Sembcorp’s disclosure of China joint-venture’s distress still wanting

Photo: si.wsj.net

On Friday night (17 Jan), it was disclosed by Sembcorp Industries (SCI) that its China joint-venture company Sembcorp Nanjing Suiwu (SNS), had been subjected to S$10 million fine last quarter for the offence of illegal discharge of waste water in China. While a civil claim settlement had been struck with the local authorities, next month will see the finalisation of the agreement.

According to the regulatory filing by SCI, as of September 2019, the cash and fine settlement for the civil claims and criminal chargers summing to S$54 million have been fully provided for.

However, the timing of the announcement begs some scrutiny.

On Wednesday (8 Jan), the news already circulated the web that the China water treatment unit had been fined the amount 50 million yuan (S$9.8 million). Over a dozen Chinese sites hosted the news around 10 days prior to SCI’s announcement.

Due to its illegal discharge of wastewater, the firm could be fined an extra 470 million yuan in civil claims, the websites wrote.

The Business Times (BT) queried SCI after receiving a tip-off on Friday from Chinese news sources, after which SCI made its statements. As the case was classified into the list of Jiangsu Nanjing Intermediate People’s Court’s 10 landmark cases in late 2019, the announcements were made then. On 15 October, the appellate court issued a written judgement explaining why it maintained the lower court’s decision and dismissed SNS’s appeal.

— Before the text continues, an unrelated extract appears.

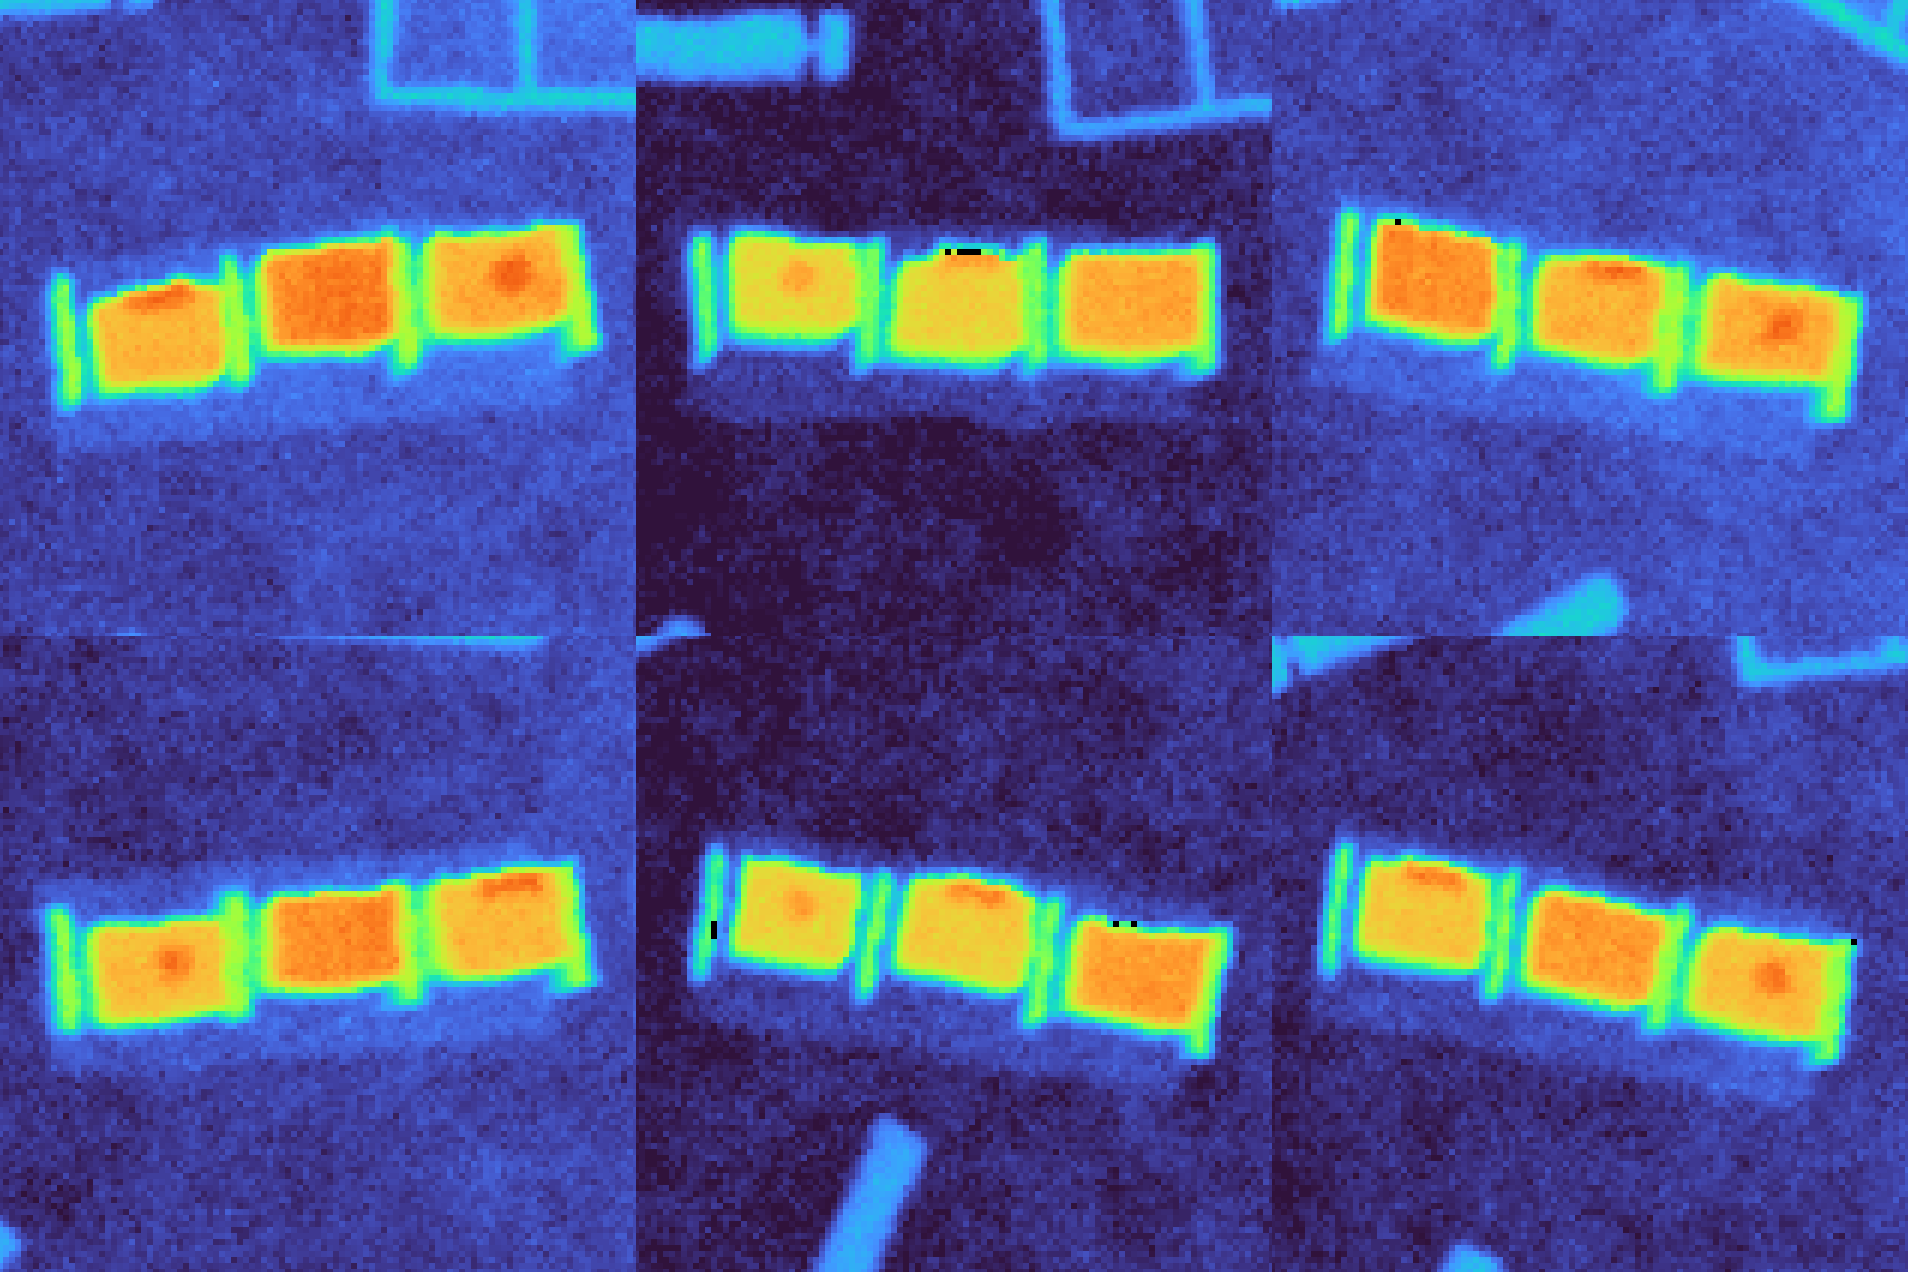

In September 2018, when SCI made provisions for possible financial claims and penalties while also disclosing legal proceedings, the hearing was slated to start a month after that and without conclusion. At this point, SNS, 95% owned by SCI, is as good as acquitted.

SCI reported in its regulatory statement that it “will make timely announcements of any further material developments”.

With the decision finalised with the appeal dismissed October last year, SCI kept to itself the fact that the S$10 million fine had come their way, alongside the additional S$44 million in settlement claims to be paid. But this only came to light when BT queried.

It could be that SCI only disclosed the information after waiting for the finalisation of SNS’s settlement agreement, even if Singapore Exchange mandates an issuer to provide timely disclosure of material information.

Due to the already circulating news since 8 Jan and the dismissal of its appeal October last year, questions have arisen whether the disclosure by SCI was timely enough.

Two glaring issues involved are the magnitude of the fine as well as the seriousness of the offence of illegally disposing waste water.

Timely disclosure is crucial for the Singapore market to operate in a transparent, fair and orderly manner.

A similar past case in August 2019 saw the Singapore-listed company Yangzijiang Shipbuilding’s key individual who is “especially closely connected to Yangzijiang” face probation by the Chinese authorities.

The aftermath included collapsing shares leading to losses in the billions and Yangzijiang being queried by the bourse regulator.